Some talk lightly of these things that are passing as of mere ebullitions that cannot fail to be quelled; but where is the power to quell, the power to charm these serpents, to humanize these savages? Gone from the kings of the earth, who have abjured the aid of religion, who have expelled her from the schools and colleges, and repudiated her offices in the most solemn and tender relations of life. Gone from the philosophers of this century, who control the thoughts of millions by pandering freely to their passions, and whose first axiom is that everything that is natural is right. Gone from the timid politicians, whose precarious object is, not the happy and steady consolidation and progress of the state, but the maintenance of themselves and their creatures in office, and the increase of their hoarded fortunes. Gone, too, from the poets and artists, who should clothe truth and religion in dignified and attractive forms, but whose dearest aim is but to court popularity by encouraging vice. Gone, in a word, from all whose mission it is to raise and guide the people, simply because they find it more profitable to grovel with and follow them.
And religion stands this day as our divine Lord stood centuries ago in the Garden of Gethsemani, with lukewarm and timid disciples in numbers, and with a Judas striving with honeyed words to betray her. The sword she may not use, nor any earthly weapon; for, if God would have it so, could he not send her twelve legions of angels? But no; she stands as he stood, unarmed; and when she preached with the voice of princes and commanded through the mouth of statesmen, no one attacked her, even as the Jews did not apprehend Jesus when he taught openly in the synagogue. But when worldly power was taken away, when concordats were broken, when heresy rose up in her midst, the enemies of the church fell upon her, and in their onslaught tore up kingdoms by the root and trampled order in the dust. The crushed ones look to her—"they shall look upon him they have pierced"—imploringly, but they had tied her hands, they had crippled her in the days of their triumph, and the deluge breaks over them and annihilates them, while it tosses the church on its turbid waves, and at each angry toss only lifts the Ark of the Covenant safer and higher toward heaven.

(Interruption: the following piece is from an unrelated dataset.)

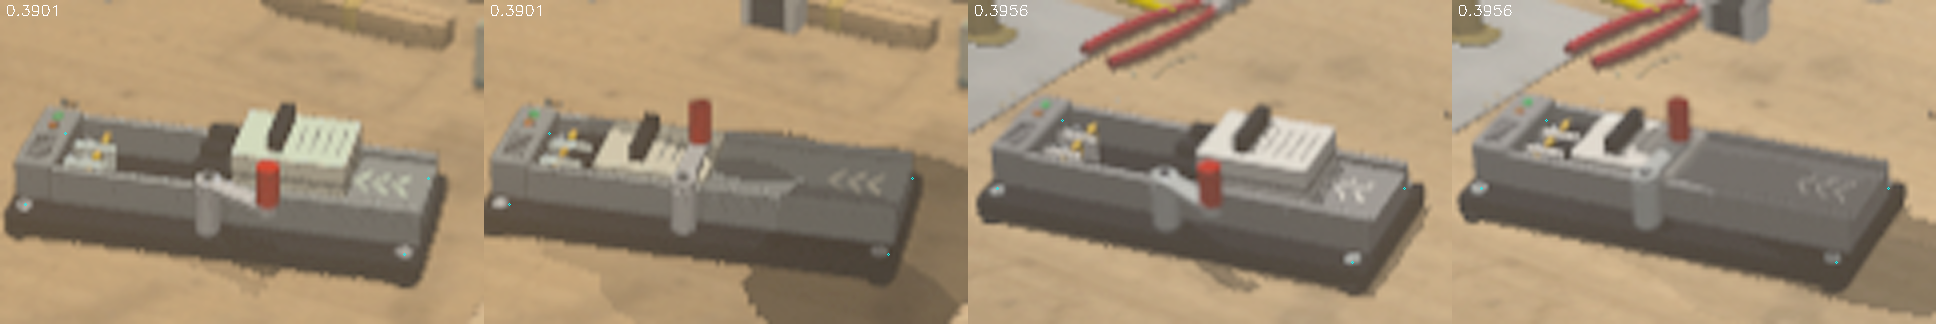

We may be only at the beginning of a scathing trial: we may be almost at its end. We have seen the blood of the martyrs flow once more; we have seen '71 rival '93, and the Mazas Prison reflect the Massacre des Carmes; elsewhere we see the spectre of blood not yet let loose, but hiding impatiently behind the spirit of sacrilege and spoliation. Perhaps this is the hour before the dawn; perhaps only the first watch of the night. But let us not think that the nineteenth century bears a charmed life, and that we dwellers in it have a prescriptive right to a safe and easy-going existence. We must be for the church, in her, with her of her; be hers in spirit and in truth, "not merely pause and hesitate at the threshold, or linger within the outer courts." This is the hour of conversions, for the next may be the hour of martyrdom. And above all, it is the hour for sound philosophy, that will lead us firmly by the hand into the haven of faith, and show us that, to be a good citizen, one has need to be a perfect Christian.
Truth is one; and just as water will rise to its own level, so all particles of truth will lead to the fountain of truth. The church has solved all problems, and fulfilled all yearnings, and realized all ideals long ago; and while men are seeking what they severally want, the church has offered it to thousands of their forefathers before they themselves were ever born to seek it.